Depending upon the data you pointed us to and the inputs/outputs specification you provided, a classification or a regression model is trained under Predictive Modeling use case. Let's walk through the evaluation process for both types of models:
As the name suggests, the classification model takes the input and classifies it as a class label. For example, a binary classifier trained on a set of dog images would classify an image as dog or not dog. With that, let me introduce a quick evaluation recipe for those who might have a company to run and who just want to get a high-level idea of the quality of the model in a few seconds:
Compare metric scores with the baseline scores to see if there's an improvement or not
Start with AUC, make sure it's between 0.6 and 0.95 (higher the AUC the better)

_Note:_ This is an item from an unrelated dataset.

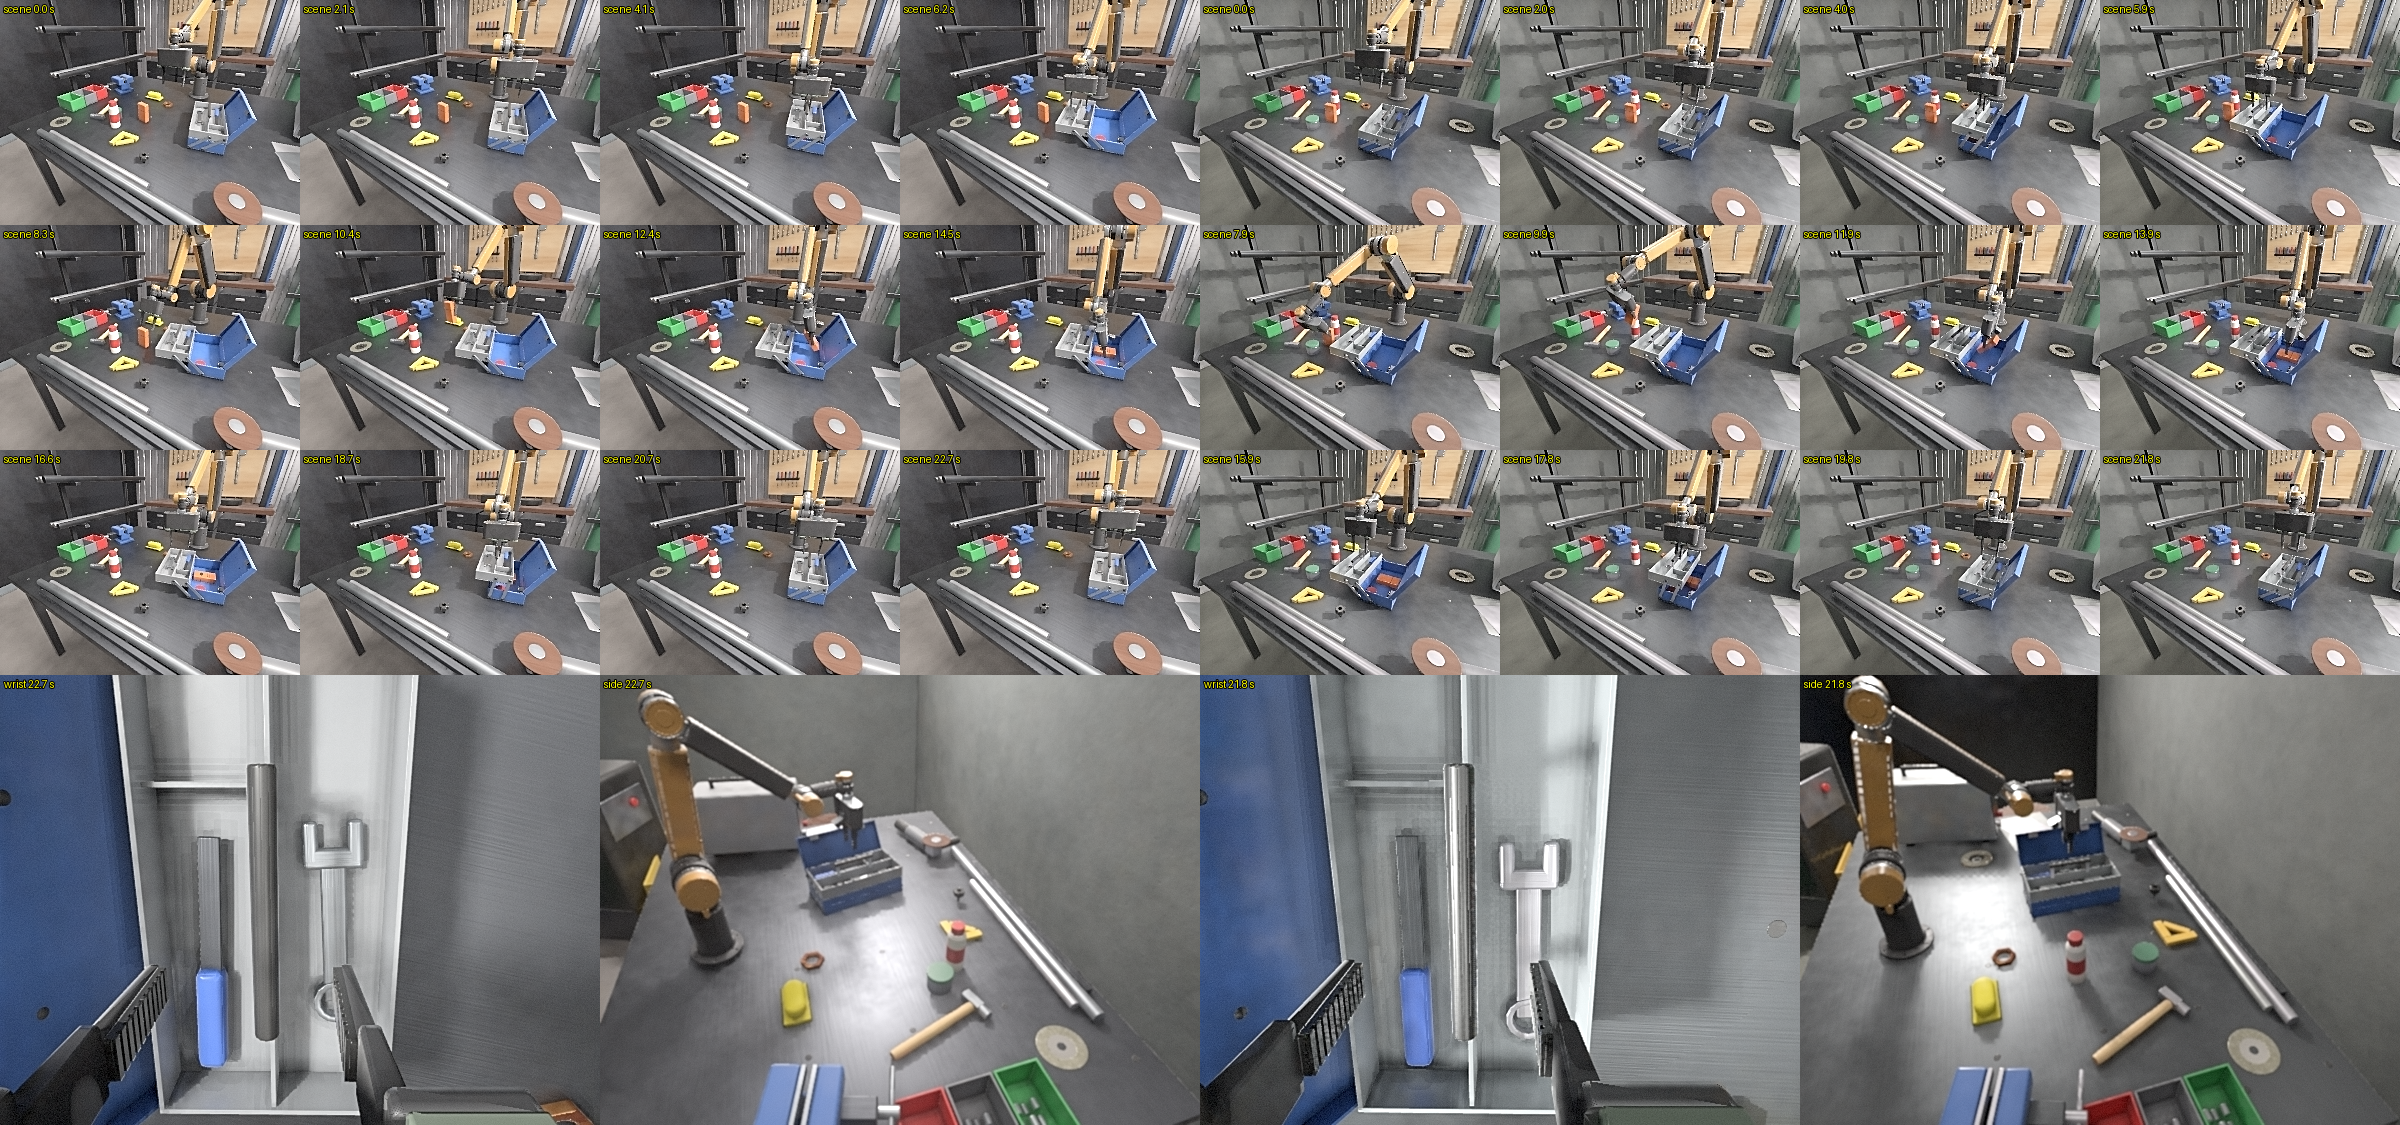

Check accuracy, anything above 60% means something useful is being learned
Check precision and recall, one of them should be more than 0.5 for useful results
Finally, go to the prediction dashboard and see if the results generated by the model matched with actual class labels for different classes
If all of the above things look good then the model is good to go and you have trained a world-class deep learning model in just a few minutes with only a few clicks.

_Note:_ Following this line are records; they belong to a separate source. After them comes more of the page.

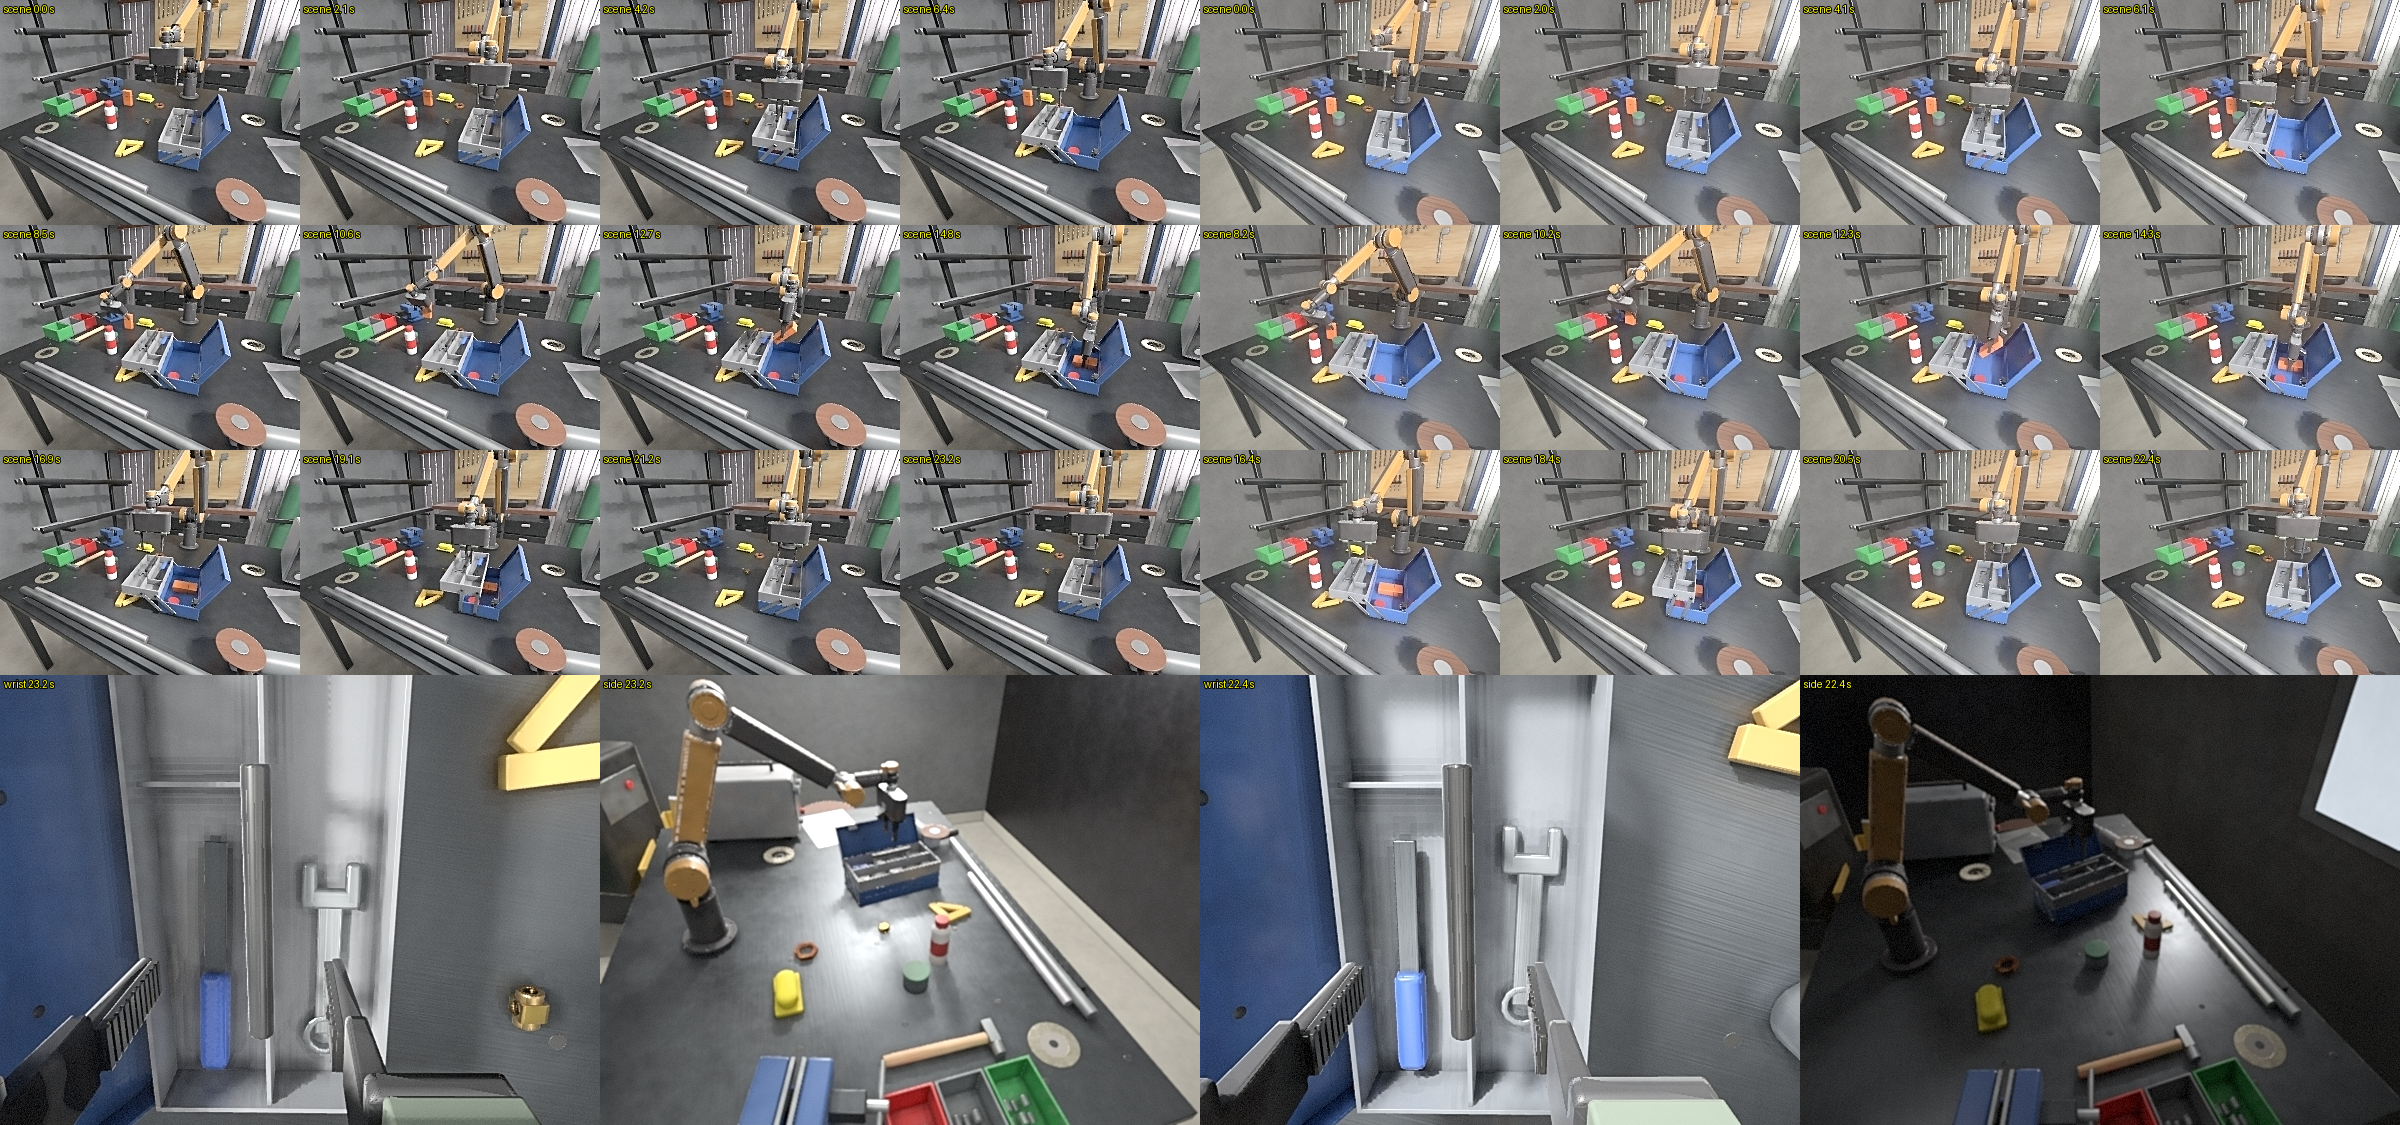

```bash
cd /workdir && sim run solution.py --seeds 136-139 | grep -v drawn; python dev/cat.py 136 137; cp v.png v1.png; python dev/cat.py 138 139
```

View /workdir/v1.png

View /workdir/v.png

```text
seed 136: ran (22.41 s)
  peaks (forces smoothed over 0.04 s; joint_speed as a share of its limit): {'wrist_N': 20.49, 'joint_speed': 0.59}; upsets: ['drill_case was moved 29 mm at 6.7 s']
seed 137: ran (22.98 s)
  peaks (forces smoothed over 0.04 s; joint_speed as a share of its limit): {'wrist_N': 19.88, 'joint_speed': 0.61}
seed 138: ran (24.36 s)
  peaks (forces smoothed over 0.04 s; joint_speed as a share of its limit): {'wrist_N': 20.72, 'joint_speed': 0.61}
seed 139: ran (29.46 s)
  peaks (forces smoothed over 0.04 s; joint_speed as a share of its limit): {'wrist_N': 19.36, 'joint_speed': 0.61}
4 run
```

In classification we were popping out a class label as the result, now in regression we will predict a continuous outcome variable using a set of input features (columns in your dataset). For example, instead of classifying someone as young or old you might be interested in predicting their age, this is where you would be interested in framing the problem as regression and getting an age value as output. Now that this problem type is clear, let's move to a quick evaluation recipe for those who might have their businesses to run or people who just want to get a high-level idea of the quality of the model in a few seconds:
Compare metric scores with the baseline scores to see if there's an improvement or not
Check if WAPE lies between 0 and 2. Lower is better
Check R2, any value between 0.6 to 0.9 is considered good. The higher the value the better
Finally, go to the prediction dashboard and see if the results generated by the model comes close to the actual values. Check about 20-30 data points
If all of the above things look good then the model is good to go and you have trained a world-class deep learning-based regression model in just a few minutes with only a few clicks.